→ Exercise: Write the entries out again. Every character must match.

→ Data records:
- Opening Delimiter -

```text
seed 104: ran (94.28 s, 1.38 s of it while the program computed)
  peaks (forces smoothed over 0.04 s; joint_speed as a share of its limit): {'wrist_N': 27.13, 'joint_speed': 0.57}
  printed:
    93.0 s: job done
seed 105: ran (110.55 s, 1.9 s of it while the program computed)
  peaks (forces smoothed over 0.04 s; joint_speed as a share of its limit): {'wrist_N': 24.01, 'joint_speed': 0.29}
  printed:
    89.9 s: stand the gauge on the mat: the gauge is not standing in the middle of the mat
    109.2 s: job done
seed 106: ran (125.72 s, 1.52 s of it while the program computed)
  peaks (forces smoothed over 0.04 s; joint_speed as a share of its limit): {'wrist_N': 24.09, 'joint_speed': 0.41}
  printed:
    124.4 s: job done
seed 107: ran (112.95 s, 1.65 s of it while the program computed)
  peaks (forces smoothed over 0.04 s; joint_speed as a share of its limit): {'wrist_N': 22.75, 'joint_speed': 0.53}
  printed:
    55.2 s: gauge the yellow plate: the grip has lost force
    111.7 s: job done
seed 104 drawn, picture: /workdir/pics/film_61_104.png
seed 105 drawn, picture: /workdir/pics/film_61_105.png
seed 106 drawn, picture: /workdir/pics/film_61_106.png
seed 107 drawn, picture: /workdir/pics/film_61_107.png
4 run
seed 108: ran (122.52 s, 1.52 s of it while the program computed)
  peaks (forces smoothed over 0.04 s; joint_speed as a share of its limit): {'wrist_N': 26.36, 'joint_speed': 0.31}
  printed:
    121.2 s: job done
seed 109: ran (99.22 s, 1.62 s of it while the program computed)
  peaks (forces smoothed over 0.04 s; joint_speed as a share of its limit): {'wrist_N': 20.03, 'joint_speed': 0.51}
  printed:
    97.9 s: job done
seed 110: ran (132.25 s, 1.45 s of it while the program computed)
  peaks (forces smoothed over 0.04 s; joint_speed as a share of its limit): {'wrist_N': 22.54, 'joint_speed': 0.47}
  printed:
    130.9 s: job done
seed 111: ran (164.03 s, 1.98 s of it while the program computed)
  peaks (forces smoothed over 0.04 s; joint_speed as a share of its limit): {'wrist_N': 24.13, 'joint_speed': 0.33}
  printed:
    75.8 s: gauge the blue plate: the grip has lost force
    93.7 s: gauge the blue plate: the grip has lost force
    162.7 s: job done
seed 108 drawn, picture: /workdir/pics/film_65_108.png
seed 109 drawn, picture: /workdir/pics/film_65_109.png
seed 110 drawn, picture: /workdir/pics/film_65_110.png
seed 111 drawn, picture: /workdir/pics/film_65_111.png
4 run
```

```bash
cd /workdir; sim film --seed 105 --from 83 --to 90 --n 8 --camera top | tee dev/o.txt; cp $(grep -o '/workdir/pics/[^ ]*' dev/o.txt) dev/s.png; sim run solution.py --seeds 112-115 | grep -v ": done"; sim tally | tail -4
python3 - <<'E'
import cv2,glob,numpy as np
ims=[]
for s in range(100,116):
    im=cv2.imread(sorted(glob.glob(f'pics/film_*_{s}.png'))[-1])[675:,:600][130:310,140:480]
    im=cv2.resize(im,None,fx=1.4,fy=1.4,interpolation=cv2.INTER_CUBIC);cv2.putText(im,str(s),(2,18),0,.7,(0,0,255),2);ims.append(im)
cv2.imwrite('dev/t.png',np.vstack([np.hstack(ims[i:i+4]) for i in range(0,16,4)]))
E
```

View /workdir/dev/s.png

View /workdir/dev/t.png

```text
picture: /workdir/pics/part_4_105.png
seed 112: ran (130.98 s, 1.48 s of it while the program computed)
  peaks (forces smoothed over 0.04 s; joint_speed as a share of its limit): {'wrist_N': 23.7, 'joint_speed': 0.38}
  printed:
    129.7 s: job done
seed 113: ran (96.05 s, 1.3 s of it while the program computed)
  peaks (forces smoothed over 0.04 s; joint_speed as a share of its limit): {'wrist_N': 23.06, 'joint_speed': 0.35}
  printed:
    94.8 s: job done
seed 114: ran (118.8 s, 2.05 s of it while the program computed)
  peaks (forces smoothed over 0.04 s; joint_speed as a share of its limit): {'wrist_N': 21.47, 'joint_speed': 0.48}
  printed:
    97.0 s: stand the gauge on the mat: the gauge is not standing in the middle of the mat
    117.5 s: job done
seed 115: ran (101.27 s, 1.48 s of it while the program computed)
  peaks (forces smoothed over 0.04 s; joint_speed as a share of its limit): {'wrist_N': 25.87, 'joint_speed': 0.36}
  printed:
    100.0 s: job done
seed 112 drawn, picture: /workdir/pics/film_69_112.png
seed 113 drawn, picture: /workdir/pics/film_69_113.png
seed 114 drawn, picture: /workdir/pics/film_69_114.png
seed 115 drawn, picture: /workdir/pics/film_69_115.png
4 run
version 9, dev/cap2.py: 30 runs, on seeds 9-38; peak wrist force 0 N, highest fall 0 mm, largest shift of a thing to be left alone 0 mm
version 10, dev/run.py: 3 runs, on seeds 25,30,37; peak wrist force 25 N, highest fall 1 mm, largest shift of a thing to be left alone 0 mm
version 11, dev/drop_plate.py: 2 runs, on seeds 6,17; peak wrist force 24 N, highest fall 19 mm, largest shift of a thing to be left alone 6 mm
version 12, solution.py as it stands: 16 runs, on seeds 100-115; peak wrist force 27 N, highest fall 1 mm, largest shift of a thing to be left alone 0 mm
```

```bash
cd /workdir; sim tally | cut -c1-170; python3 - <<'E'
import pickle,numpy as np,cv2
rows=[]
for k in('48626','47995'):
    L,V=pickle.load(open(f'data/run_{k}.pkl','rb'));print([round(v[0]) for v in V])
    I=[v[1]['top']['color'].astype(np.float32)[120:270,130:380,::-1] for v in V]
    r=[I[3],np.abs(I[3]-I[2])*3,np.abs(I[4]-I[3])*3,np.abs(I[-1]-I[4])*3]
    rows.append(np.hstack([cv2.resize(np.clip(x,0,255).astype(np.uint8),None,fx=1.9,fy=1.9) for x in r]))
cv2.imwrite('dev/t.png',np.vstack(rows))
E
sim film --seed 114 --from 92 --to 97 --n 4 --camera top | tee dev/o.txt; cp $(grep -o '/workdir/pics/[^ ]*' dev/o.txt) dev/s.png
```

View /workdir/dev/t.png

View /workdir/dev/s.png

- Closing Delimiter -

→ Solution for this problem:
```text
seed 104: ran (94.28 s, 1.38 s of it while the program computed)
  peaks (forces smoothed over 0.04 s; joint_speed as a share of its limit): {'wrist_N': 27.13, 'joint_speed': 0.57}
  printed:
    93.0 s: job done
seed 105: ran (110.55 s, 1.9 s of it while the program computed)
  peaks (forces smoothed over 0.04 s; joint_speed as a share of its limit): {'wrist_N': 24.01, 'joint_speed': 0.29}
  printed:
    89.9 s: stand the gauge on the mat: the gauge is not standing in the middle of the mat
    109.2 s: job done
seed 106: ran (125.72 s, 1.52 s of it while the program computed)
  peaks (forces smoothed over 0.04 s; joint_speed as a share of its limit): {'wrist_N': 24.09, 'joint_speed': 0.41}
  printed:
    124.4 s: job done
seed 107: ran (112.95 s, 1.65 s of it while the program computed)
  peaks (forces smoothed over 0.04 s; joint_speed as a share of its limit): {'wrist_N': 22.75, 'joint_speed': 0.53}
  printed:
    55.2 s: gauge the yellow plate: the grip has lost force
    111.7 s: job done
seed 104 drawn, picture: /workdir/pics/film_61_104.png
seed 105 drawn, picture: /workdir/pics/film_61_105.png
seed 106 drawn, picture: /workdir/pics/film_61_106.png
seed 107 drawn, picture: /workdir/pics/film_61_107.png
4 run
seed 108: ran (122.52 s, 1.52 s of it while the program computed)
  peaks (forces smoothed over 0.04 s; joint_speed as a share of its limit): {'wrist_N': 26.36, 'joint_speed': 0.31}
  printed:
    121.2 s: job done
seed 109: ran (99.22 s, 1.62 s of it while the program computed)
  peaks (forces smoothed over 0.04 s; joint_speed as a share of its limit): {'wrist_N': 20.03, 'joint_speed': 0.51}
  printed:
    97.9 s: job done
seed 110: ran (132.25 s, 1.45 s of it while the program computed)
  peaks (forces smoothed over 0.04 s; joint_speed as a share of its limit): {'wrist_N': 22.54, 'joint_speed': 0.47}
  printed:
    130.9 s: job done
seed 111: ran (164.03 s, 1.98 s of it while the program computed)
  peaks (forces smoothed over 0.04 s; joint_speed as a share of its limit): {'wrist_N': 24.13, 'joint_speed': 0.33}
  printed:
    75.8 s: gauge the blue plate: the grip has lost force
    93.7 s: gauge the blue plate: the grip has lost force
    162.7 s: job done
seed 108 drawn, picture: /workdir/pics/film_65_108.png
seed 109 drawn, picture: /workdir/pics/film_65_109.png
seed 110 drawn, picture: /workdir/pics/film_65_110.png
seed 111 drawn, picture: /workdir/pics/film_65_111.png
4 run
```

```bash
cd /workdir; sim film --seed 105 --from 83 --to 90 --n 8 --camera top | tee dev/o.txt; cp $(grep -o '/workdir/pics/[^ ]*' dev/o.txt) dev/s.png; sim run solution.py --seeds 112-115 | grep -v ": done"; sim tally | tail -4
python3 - <<'E'
import cv2,glob,numpy as np
ims=[]
for s in range(100,116):
    im=cv2.imread(sorted(glob.glob(f'pics/film_*_{s}.png'))[-1])[675:,:600][130:310,140:480]
    im=cv2.resize(im,None,fx=1.4,fy=1.4,interpolation=cv2.INTER_CUBIC);cv2.putText(im,str(s),(2,18),0,.7,(0,0,255),2);ims.append(im)
cv2.imwrite('dev/t.png',np.vstack([np.hstack(ims[i:i+4]) for i in range(0,16,4)]))
E
```

View /workdir/dev/s.png

View /workdir/dev/t.png

```text
picture: /workdir/pics/part_4_105.png
seed 112: ran (130.98 s, 1.48 s of it while the program computed)
  peaks (forces smoothed over 0.04 s; joint_speed as a share of its limit): {'wrist_N': 23.7, 'joint_speed': 0.38}
  printed:
    129.7 s: job done
seed 113: ran (96.05 s, 1.3 s of it while the program computed)
  peaks (forces smoothed over 0.04 s; joint_speed as a share of its limit): {'wrist_N': 23.06, 'joint_speed': 0.35}
  printed:
    94.8 s: job done
seed 114: ran (118.8 s, 2.05 s of it while the program computed)
  peaks (forces smoothed over 0.04 s; joint_speed as a share of its limit): {'wrist_N': 21.47, 'joint_speed': 0.48}
  printed:
    97.0 s: stand the gauge on the mat: the gauge is not standing in the middle of the mat
    117.5 s: job done
seed 115: ran (101.27 s, 1.48 s of it while the program computed)
  peaks (forces smoothed over 0.04 s; joint_speed as a share of its limit): {'wrist_N': 25.87, 'joint_speed': 0.36}
  printed:
    100.0 s: job done
seed 112 drawn, picture: /workdir/pics/film_69_112.png
seed 113 drawn, picture: /workdir/pics/film_69_113.png
seed 114 drawn, picture: /workdir/pics/film_69_114.png
seed 115 drawn, picture: /workdir/pics/film_69_115.png
4 run
version 9, dev/cap2.py: 30 runs, on seeds 9-38; peak wrist force 0 N, highest fall 0 mm, largest shift of a thing to be left alone 0 mm
version 10, dev/run.py: 3 runs, on seeds 25,30,37; peak wrist force 25 N, highest fall 1 mm, largest shift of a thing to be left alone 0 mm
version 11, dev/drop_plate.py: 2 runs, on seeds 6,17; peak wrist force 24 N, highest fall 19 mm, largest shift of a thing to be left alone 6 mm
version 12, solution.py as it stands: 16 runs, on seeds 100-115; peak wrist force 27 N, highest fall 1 mm, largest shift of a thing to be left alone 0 mm
```

```bash
cd /workdir; sim tally | cut -c1-170; python3 - <<'E'
import pickle,numpy as np,cv2
rows=[]
for k in('48626','47995'):
    L,V=pickle.load(open(f'data/run_{k}.pkl','rb'));print([round(v[0]) for v in V])
    I=[v[1]['top']['color'].astype(np.float32)[120:270,130:380,::-1] for v in V]
    r=[I[3],np.abs(I[3]-I[2])*3,np.abs(I[4]-I[3])*3,np.abs(I[-1]-I[4])*3]
    rows.append(np.hstack([cv2.resize(np.clip(x,0,255).astype(np.uint8),None,fx=1.9,fy=1.9) for x in r]))
cv2.imwrite('dev/t.png',np.vstack(rows))
E
sim film --seed 114 --from 92 --to 97 --n 4 --camera top | tee dev/o.txt; cp $(grep -o '/workdir/pics/[^ ]*' dev/o.txt) dev/s.png
```

View /workdir/dev/t.png

View /workdir/dev/s.png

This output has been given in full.